I do believe that the worst of winter is behind us now, that the back of the old man is broke. As I seen something today that I have never noticed before, Kenny Ray and I was sitting in the front room of the cabin talking and I noticed some birds in the side yard. It looked funny to me because on a second look it was Robins. I am always looking for the return of the Robins as usually spring is not far behind them. This always makes me happy when I see the first of the year. And I was really happy today and not just because I seen one but I counted twenty five Robins in the yard scratching in the leaf litter for something to eat, twenty five Robins now that has to be a sign.
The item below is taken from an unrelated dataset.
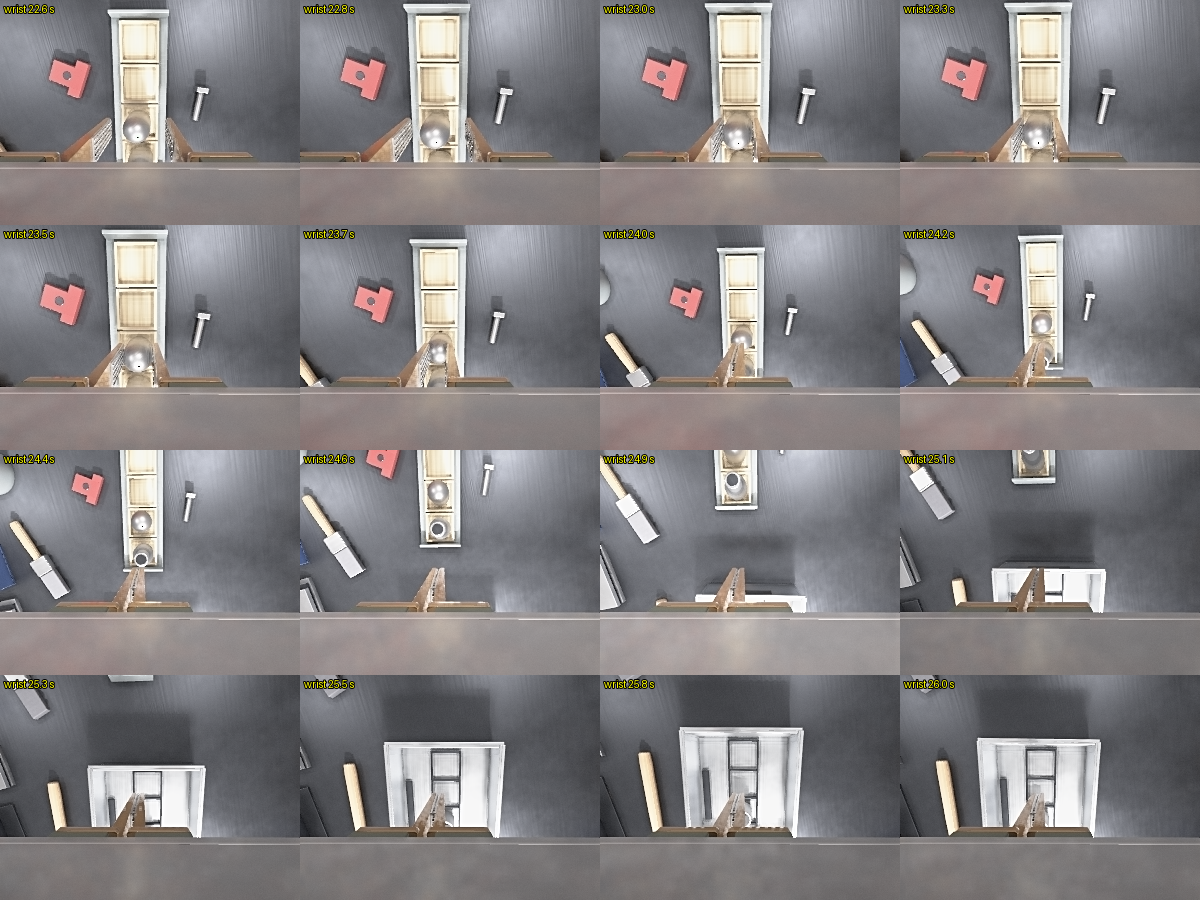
I had a little fun today out of Kenny Ray as he and I went for a walk this afternoon out to the pond. He wanted to throw rocks out on the frozen pond. We discovered a couple of years ago that when you throw rocks out on the frozen water it make a noise. The noise changes pitch as the rock slides across. And depending on the size of rock also change’s
The tone. It is a lot of fun when you throw multiple rocks. But today no tone’s as there was too much snow over the ice. So I told Kenny Ray lets go get that hornet’s nest out by the fence that we seen back in deer season. We walked out there and he held the limb down while I snapped it off. It was still in good shape considering the bad weather. As we started back to the cabin Kenny Ray asked dad is sure that all the hornets were gone? Yes son they are gone. Dad can I touch it? Sure son go ahead and has is hand touched it I made a buzzing sound with my mouth and when I did Kenny Ray jumped about a foot backwards as it scared him to death. I started laughing pretty hard and he said thanks dad very funny as he picked up a snowball and threw it at me. I laughed all the way back to the cabin and I kept making a buzzing sound. The hornets nest will not only make a good conversation piece but will hold a memory of a fine afternoon spent with my son.
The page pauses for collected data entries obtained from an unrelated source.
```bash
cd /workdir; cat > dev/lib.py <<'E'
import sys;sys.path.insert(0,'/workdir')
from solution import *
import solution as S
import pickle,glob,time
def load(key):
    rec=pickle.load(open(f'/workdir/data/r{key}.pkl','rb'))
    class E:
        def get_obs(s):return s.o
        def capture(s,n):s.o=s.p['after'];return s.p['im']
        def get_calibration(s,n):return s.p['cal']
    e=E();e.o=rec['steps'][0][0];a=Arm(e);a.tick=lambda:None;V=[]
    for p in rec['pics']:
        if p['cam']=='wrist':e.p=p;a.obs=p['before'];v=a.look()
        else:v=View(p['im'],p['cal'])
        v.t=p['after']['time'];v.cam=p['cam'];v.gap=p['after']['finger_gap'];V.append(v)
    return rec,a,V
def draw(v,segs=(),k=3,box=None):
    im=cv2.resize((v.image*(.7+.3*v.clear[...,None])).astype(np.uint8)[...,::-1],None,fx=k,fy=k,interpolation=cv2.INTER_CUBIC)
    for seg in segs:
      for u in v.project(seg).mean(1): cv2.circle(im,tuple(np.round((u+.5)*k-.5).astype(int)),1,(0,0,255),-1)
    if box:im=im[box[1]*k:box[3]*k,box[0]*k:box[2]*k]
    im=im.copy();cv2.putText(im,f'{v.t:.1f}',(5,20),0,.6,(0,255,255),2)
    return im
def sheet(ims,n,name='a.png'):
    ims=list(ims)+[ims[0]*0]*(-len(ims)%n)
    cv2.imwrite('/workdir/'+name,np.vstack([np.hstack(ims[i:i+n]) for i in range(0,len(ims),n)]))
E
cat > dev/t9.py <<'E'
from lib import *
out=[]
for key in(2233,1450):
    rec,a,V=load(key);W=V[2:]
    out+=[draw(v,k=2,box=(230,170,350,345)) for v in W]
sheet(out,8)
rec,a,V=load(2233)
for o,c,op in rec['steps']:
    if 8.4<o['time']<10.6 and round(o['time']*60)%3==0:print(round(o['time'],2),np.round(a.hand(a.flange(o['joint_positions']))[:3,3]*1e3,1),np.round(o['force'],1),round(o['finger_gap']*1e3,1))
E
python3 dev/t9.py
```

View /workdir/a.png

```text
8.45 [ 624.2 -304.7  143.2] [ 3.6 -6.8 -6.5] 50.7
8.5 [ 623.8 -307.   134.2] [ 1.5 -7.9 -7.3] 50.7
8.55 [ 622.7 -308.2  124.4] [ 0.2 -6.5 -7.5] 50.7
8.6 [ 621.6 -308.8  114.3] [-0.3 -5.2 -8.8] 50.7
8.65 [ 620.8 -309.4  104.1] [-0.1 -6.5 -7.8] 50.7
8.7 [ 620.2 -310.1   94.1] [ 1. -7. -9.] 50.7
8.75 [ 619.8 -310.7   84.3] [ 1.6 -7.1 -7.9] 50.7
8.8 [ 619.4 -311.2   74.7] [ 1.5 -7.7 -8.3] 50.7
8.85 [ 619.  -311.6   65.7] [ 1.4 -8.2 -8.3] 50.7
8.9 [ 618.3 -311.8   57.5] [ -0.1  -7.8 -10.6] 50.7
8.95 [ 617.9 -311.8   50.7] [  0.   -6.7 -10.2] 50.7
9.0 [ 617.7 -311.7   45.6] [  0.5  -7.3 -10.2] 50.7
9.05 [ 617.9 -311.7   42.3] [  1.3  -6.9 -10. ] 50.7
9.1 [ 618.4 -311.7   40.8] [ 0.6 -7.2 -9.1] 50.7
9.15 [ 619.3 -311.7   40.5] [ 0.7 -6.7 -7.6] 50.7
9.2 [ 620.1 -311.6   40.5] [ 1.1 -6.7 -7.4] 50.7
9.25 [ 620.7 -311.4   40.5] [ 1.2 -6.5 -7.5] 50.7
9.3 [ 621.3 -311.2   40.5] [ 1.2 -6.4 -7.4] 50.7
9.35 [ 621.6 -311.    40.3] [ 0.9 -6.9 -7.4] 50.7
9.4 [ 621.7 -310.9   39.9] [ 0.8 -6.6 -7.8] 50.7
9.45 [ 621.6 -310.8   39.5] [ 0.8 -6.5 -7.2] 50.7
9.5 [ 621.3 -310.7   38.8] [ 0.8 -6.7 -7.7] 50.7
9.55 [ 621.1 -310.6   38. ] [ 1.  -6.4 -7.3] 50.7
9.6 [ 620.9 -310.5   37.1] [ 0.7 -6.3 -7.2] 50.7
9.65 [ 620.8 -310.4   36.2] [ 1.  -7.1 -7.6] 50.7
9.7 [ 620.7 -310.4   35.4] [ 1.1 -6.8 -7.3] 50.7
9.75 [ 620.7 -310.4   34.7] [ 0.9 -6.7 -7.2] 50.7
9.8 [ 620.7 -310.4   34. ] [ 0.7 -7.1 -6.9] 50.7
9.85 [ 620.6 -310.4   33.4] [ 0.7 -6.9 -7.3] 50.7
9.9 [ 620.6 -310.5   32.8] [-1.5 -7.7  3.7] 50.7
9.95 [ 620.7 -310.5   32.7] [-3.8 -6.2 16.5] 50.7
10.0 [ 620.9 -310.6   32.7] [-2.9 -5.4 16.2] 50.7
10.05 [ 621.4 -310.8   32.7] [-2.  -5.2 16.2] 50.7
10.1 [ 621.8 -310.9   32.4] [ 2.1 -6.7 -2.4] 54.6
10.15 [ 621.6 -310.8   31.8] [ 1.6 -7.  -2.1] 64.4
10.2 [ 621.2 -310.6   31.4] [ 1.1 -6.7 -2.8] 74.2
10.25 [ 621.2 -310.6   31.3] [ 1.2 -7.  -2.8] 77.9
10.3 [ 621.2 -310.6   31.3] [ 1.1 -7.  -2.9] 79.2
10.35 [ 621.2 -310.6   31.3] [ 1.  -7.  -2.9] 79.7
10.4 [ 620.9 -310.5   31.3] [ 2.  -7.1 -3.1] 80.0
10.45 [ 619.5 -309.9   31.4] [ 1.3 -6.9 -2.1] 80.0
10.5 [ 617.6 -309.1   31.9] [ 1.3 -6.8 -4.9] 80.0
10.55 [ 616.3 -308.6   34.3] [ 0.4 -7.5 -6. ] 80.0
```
We then drove down and spent a couple of hours with Uncle Ken and he shared some more stories with us. Which takes me to where I am now on the front porch in the sunshine saying goodbye with squirrels to old man winter as he has worn out his welcome.

Sunday, January 23, 2011

Grandpa a hero to me and the world


Back in October I wrote about my grandpa Patton my moms dad. He served in the army in WWII. He never talked about it much to me and this past summer I started looking for some information about this part of his life. My Uncle Bob had his discharge papers and I asked My Aunt Evelyn for a copy of it, which she did. I then wrote my us congress man for a copy of any records on my grandpa that he could send me. And in return they sent me a bunch of forms to fill out, which I did. Well I had somewhat forgot about it. And then about a week ago I got a letter and a package in the mail. The package contained my grandpa's medal that he had received. I knew that he had a Purple Heart with Oak Leaf clusters and had seen it at one time. But did know nor did my mother know of the other ones. Which included the Bronze Star for bravery. A European , African, Middle Eastern mead with three Bronze stars as well as his combat infantry and good conduct medals. He was if I read it right with the 41st armored infantry and served in the battles at Sicily , Normandy and Northern France. He was wounded on August 22 in France. I was always proud of my grandpa the hunter and the tobacco farmer, the moonshiner and a solider. I will frame and display his medals in my office as a constant reminder of what he and his generation did for the world.